CIF’s Clean Technology Fund (CTF) provided an early boost to Thailand’s green energy transition, enabled private sector investment, and led to a wave of new projects.
Thailand is a country in a hurry. Over just two decades, the Southeast Asian nation has grown its economy almost fourfold and, in the process, transformed the lives of millions of people. But with success comes challenges. The demands of modern life have led to soaring electricity consumption, putting pressure on local power generation and increasing Thailand’s reliance on expensive imports. With the support of the Climate Investment Funds (CIF) and Asian Development Bank (ADB), the Thai government took action – forging a new approach to energy management and enabling the transition to a low-carbon future.
The challenge
As Thailand’s energy demand has risen, so have its greenhouse gas emissions, which reached 450 million tonnes in 2021, compared with 364 million tonnes a decade previously. Over a similar period, the country’s domestic natural gas resources have rapidly declined, leaving the government with little choice but to buy coal-based electricity from overseas.

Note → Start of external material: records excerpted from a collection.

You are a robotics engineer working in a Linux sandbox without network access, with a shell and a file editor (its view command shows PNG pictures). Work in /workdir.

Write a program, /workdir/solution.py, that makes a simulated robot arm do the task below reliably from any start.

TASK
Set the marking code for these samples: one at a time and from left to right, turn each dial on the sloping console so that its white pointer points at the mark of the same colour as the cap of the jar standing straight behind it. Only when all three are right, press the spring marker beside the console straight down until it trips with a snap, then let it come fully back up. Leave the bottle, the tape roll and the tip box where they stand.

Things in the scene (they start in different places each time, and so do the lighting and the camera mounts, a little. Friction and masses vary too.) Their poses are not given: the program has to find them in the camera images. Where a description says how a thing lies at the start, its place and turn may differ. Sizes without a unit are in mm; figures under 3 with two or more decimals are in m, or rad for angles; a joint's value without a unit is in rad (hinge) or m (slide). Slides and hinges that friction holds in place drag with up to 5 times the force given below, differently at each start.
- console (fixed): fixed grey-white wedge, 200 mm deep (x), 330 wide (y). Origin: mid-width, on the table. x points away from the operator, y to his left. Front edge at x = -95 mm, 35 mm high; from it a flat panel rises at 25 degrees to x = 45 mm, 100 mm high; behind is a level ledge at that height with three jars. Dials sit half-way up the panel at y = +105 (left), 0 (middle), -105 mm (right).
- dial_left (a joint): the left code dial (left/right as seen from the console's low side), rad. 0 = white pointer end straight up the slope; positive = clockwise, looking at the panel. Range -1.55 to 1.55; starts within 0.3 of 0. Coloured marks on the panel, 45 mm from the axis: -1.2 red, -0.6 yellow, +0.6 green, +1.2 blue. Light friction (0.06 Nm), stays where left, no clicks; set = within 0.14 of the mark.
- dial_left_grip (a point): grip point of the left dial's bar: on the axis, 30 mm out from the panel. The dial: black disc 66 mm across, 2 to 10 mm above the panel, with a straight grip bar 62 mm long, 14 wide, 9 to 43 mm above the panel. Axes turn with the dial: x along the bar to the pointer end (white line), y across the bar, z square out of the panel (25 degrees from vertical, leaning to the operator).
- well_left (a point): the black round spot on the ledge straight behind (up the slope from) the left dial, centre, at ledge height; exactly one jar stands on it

Thailand’s increasing use of energy imports highlights the need to re-think its energy strategy. But it also reflects the challenges of a journey the country has been on since 2007, when the government created a private sector incentive program to encourage more sustainable energy production. At first, progress was slow, amid factors that included a lack of wind in many regions, difficult terrain for large-scale turbine construction, and a patchy power grid. Moreover, nascent renewable energy producers faced financial headwinds. Commercial banks had little experience of the renewables sector and were often reluctant to support projects with high upfront costs and relatively long exposures (20–25 years) – all acting as disincentive to private sector investment. By 2009, the country had built just 5MW of wind generation capacity and not a single large-scale (over 20 MW) solar plant.
Catalyst for change
In 2012, things started to change. With Thailand’s CTF Investment Plan included $100 million from ADB to support private-sector investment in utility-scale solar, wind, and waste-to-energy projects. As of December 2023, CIF had approved $80.6 million in finance for the projects with ADB, with $506 million in co-financing – of which $354 million came from the private sector.
One of the first success stories of this plan was the Theppana Wind Power Project, led by Thai-based Electricity Generating Public Company (EGCO). The project was funded through $4 million in CTF concessional finance, an ADB loan for THB145.2 million ($4.54 million), and Bank of Ayudhya credit amounting to THB145.2 million ($4.54 million).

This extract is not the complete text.